All rats had a motor score of zero, indicating no weight bearing (36). On the day of the experiment, a latex balloon attached to a Tygon catheter (fashioned in our laboratory) was inserted 7-8 cm into the colon through the anus and secured by taping the catheter to the base of the tail (2). Conducting gel was placed on standard TENS electrodes, and the electrodes were placed bilaterally from T12 to S3 and secured with an elastic bandage. Subsequently, the rats were placed unrestrained in their home cage (with free access to water). The animals were allowed to adapt to the laboratory environment for 1 h to ensure a stable hemodynamic condition. After all variables obtained a steady state, pre-TENS baseline values were recorded over a 15-s interval. Subsequently, the procedure for colon distension was performed.

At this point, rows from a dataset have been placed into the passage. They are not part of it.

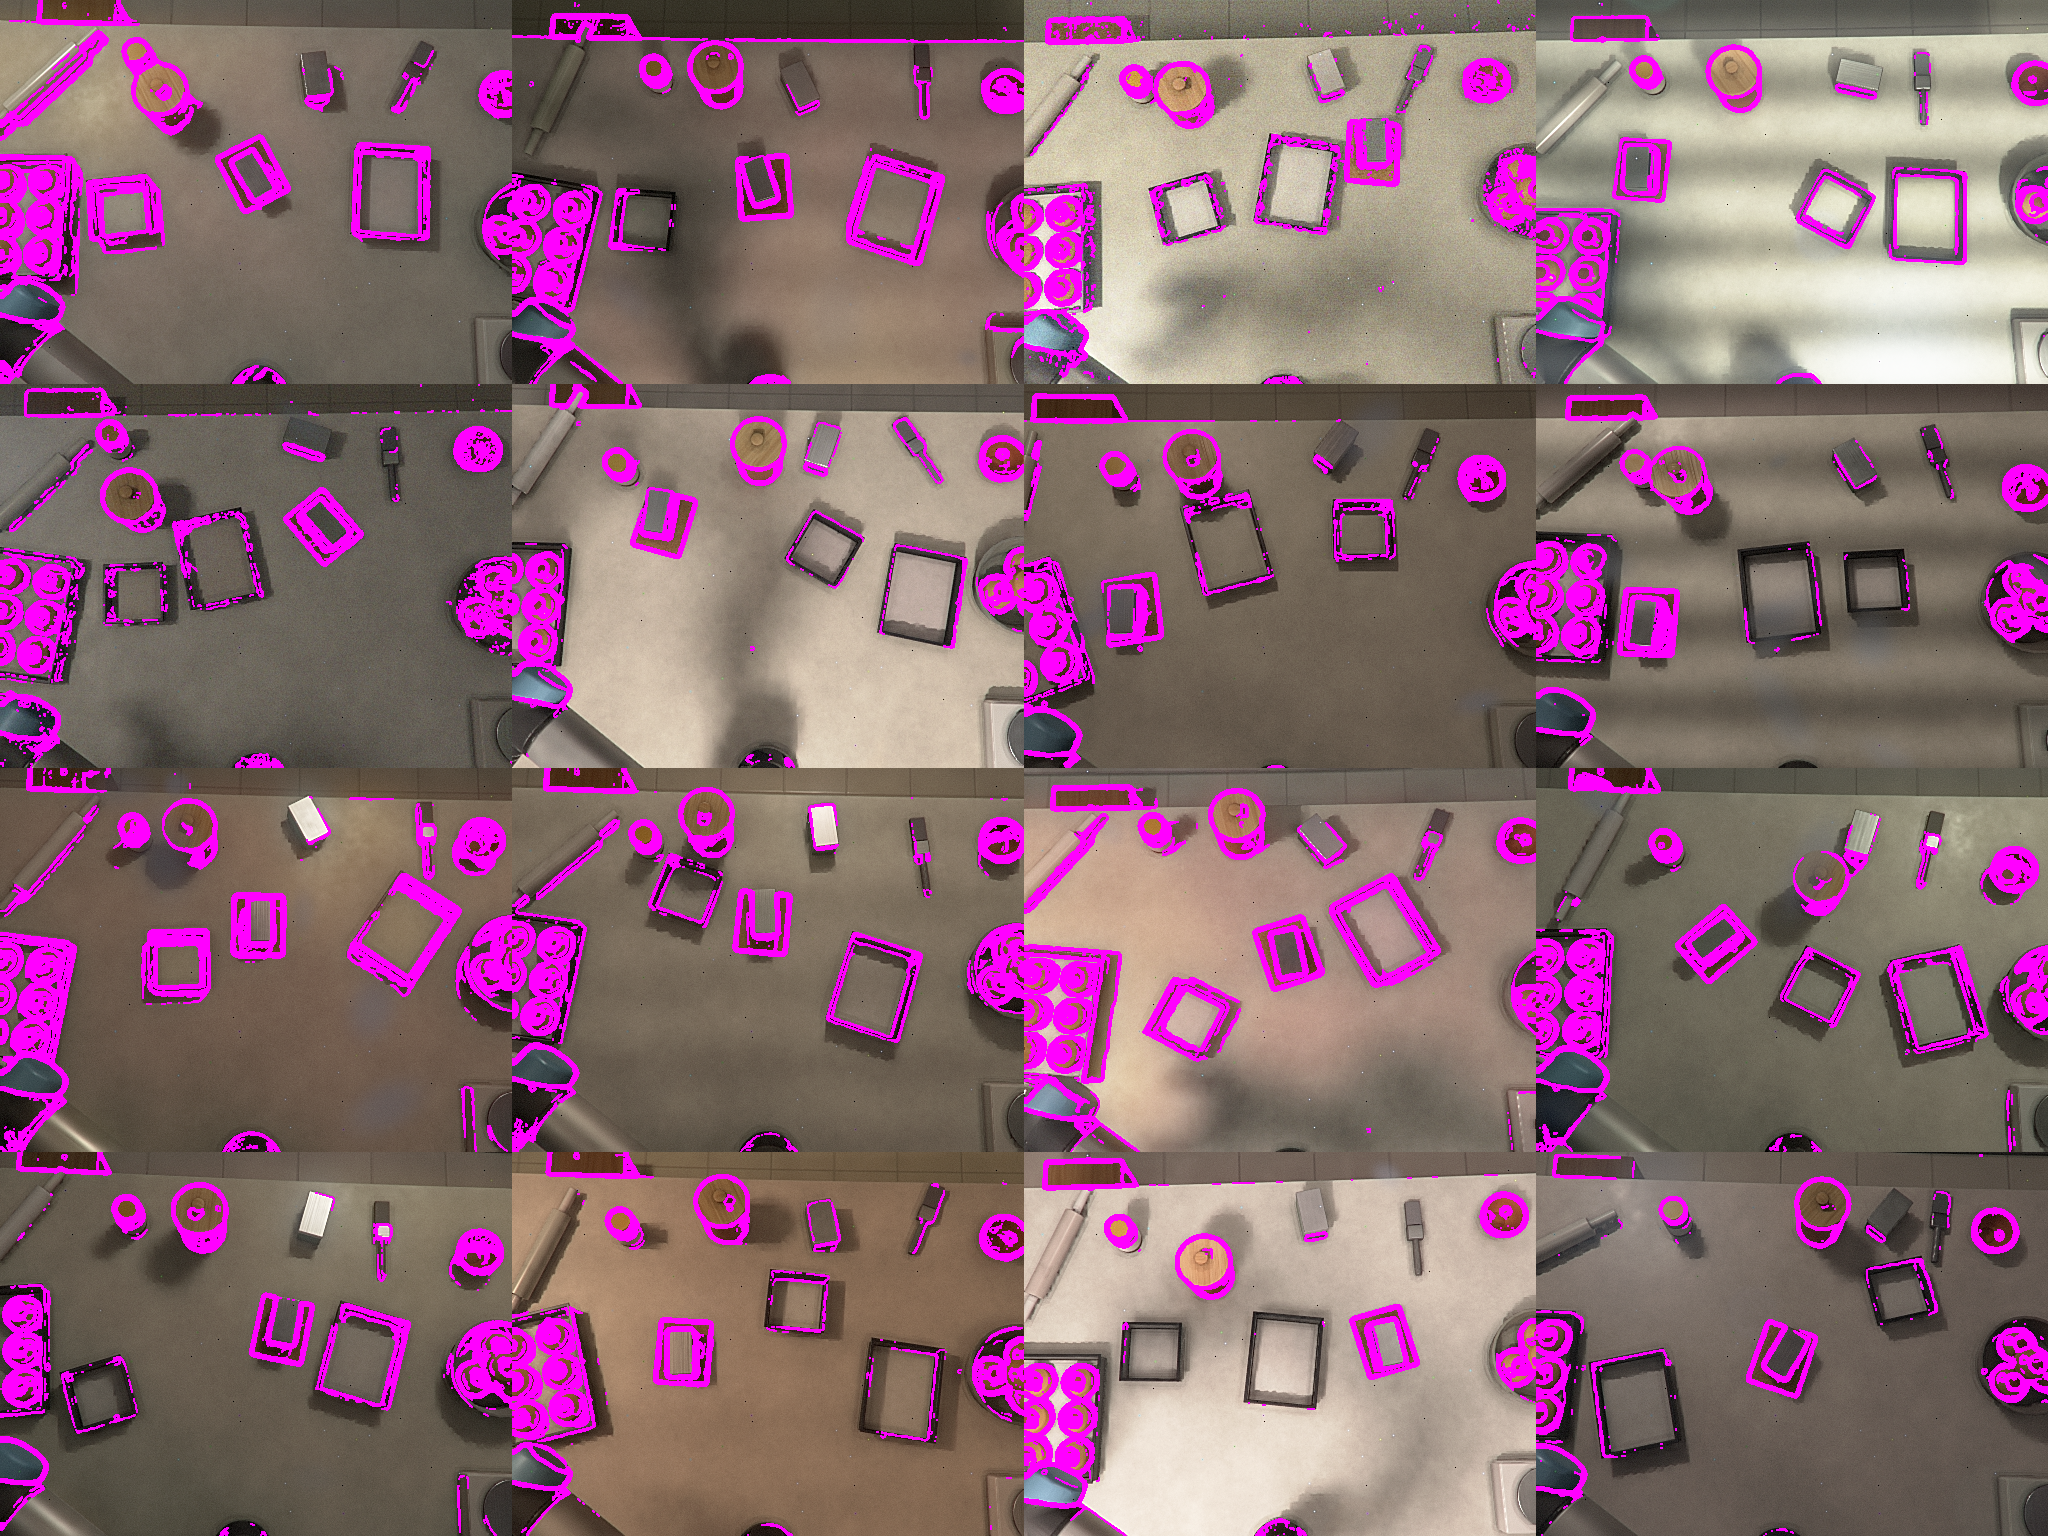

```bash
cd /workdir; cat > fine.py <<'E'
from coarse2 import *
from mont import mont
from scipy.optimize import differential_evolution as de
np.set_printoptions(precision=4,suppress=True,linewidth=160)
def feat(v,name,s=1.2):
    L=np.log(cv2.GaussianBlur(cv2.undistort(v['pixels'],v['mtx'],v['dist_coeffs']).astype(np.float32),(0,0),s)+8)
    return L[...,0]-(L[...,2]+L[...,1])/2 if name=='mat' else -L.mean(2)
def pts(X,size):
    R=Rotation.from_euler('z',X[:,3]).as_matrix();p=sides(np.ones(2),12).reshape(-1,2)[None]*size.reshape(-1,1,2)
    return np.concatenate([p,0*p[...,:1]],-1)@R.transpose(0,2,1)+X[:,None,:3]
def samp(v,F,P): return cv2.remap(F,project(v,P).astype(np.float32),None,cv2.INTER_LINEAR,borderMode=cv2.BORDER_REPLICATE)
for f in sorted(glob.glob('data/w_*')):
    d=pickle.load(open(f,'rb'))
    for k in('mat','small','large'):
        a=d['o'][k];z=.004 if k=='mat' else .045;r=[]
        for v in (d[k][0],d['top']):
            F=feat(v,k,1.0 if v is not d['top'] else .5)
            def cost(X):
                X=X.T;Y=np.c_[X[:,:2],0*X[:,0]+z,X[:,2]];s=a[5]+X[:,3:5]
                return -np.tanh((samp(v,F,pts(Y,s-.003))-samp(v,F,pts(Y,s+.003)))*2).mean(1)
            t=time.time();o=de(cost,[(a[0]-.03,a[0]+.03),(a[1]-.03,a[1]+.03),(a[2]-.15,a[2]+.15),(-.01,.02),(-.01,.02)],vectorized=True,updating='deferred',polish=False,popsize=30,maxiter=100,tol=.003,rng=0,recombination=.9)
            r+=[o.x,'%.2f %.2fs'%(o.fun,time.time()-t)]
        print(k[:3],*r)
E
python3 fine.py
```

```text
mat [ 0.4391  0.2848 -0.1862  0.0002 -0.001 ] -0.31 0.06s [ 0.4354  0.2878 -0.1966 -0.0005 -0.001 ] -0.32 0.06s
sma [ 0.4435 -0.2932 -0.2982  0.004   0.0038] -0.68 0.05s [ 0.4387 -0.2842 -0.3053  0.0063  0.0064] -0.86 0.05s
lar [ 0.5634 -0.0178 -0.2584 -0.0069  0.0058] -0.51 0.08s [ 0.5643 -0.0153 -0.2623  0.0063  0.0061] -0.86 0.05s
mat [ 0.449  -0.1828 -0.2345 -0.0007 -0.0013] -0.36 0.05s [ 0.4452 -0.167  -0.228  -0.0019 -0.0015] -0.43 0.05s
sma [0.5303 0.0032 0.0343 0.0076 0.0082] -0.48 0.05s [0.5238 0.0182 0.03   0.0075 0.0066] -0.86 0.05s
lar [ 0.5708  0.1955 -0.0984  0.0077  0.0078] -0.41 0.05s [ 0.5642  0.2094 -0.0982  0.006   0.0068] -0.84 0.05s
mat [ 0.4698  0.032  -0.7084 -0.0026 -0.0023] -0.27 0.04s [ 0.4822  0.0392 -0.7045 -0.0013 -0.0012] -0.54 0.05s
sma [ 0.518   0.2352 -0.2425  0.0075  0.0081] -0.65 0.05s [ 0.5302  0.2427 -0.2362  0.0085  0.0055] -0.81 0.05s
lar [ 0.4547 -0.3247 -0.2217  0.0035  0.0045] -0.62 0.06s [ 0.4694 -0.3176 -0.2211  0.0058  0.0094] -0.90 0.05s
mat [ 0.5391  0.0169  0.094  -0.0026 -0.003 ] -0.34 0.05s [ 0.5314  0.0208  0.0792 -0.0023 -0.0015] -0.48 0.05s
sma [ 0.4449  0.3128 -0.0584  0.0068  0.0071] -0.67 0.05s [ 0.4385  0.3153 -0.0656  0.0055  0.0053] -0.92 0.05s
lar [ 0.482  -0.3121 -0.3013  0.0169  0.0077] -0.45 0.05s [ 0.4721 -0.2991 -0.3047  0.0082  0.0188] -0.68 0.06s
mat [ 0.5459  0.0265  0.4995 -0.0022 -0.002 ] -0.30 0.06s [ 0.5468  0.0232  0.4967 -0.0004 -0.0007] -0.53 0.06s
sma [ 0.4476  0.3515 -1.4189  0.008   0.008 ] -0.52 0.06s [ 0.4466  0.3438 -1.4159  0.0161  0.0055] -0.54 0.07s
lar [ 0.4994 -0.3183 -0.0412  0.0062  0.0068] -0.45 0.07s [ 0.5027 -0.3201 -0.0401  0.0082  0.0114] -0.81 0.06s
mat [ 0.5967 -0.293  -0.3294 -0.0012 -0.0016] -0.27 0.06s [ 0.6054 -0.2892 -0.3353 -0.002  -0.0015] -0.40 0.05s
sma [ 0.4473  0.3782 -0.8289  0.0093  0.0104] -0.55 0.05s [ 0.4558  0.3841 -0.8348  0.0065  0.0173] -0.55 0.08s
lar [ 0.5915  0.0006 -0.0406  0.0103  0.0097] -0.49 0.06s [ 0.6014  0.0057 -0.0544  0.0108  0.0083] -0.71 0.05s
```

Colon distension curves were generated before and during TENS on the
same day. To generate colon distension curves, a handheld manometer was
used to inflate the balloon to pressures of 10, 30, 50, and 80 mmHg
(2). These pressures are well within the physiological
range of pressures recorded in conscious humans (30).
Distension pressures were applied in a randomized order, maintained for
60 s, and repeated twice at each pressure level at 5-min
intervals. Control levels of arterial pressure and heart rate were
averaged over 15 s immediately before inflation of the balloon.
The hemodynamic responses to colon distension were averaged during the
60 s of balloon inflation for each level of pressure. It is
important to note that colon distension produces pressor and
bradycardic responses in paraplegic and quadriplegic rats (Fig.
1; Refs. 2, 21,
29). In contrast, colon distension produces pressor and
tachycardic responses in intact rats (21, 28). Thus in
this report we examined autonomic dysreflexic responses. Colon
distension is a suitable, less invasive means of producing AD in spinal
rats (21). In this regard, the rats did not resist insertion of the balloon (possibly because the rats could not feel the
procedure) and they had minimal movement during the inflations.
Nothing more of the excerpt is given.